Date: Friday 12 May 2023 - 15:00 (Europe/London)
Speaker: Dr Leigh H. Whitehead , Senior Research Associate in the high energy physics group of the University of Cambridge
Abstract
Deep learning has become a major part of neutrino physics in the last decade. In this talk I will discuss the CNN-based algorithm, called the CVN, used to predict the flavour of neutrino interactions in the Deep Underground Neutrino Experiment (DUNE), a next generation long-baseline neutrino oscillation experiment. I will then present the results from a study of using transfer learning as a method to reduce the amount of simulated interactions required for training deep learning models for neutrino event classification.
The talk is now available on YouTube: https://youtu.be/rZVPPfaZjqw
Biography
Dr Leigh H. Whitehead is a Senior Research Associate in the high energy physics group of the University of Cambridge. He completed his PhD at the University of Warwick in 2012 after studying neutrinos from the T2K experiment for four years.

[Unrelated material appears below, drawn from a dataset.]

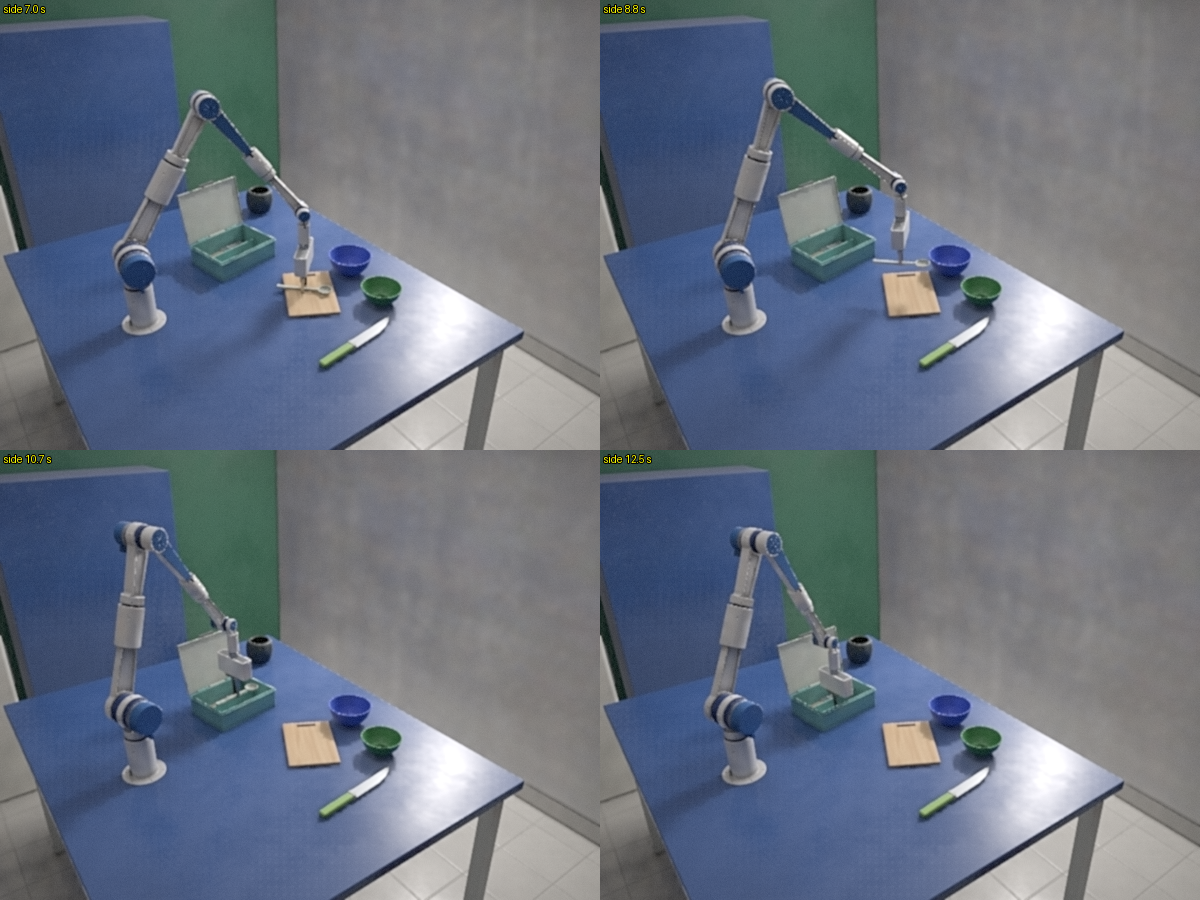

He then moved to UCL (2012 - 2016) as a Research Associate working on the MINOS+ and CHIPS experiments, before moving to CERN as a Research Fellow (2016-2019), focused on the ProtoDUNE and DUNE experiments. He joined Cambridge in 2019 and continues to work on DUNE and ProtoDUNE, with a particular focus of applying deep learning to different aspects of neutrino physics.
His research has taken him to many parts of the world, spending time living in Japan, the US and Switzerland.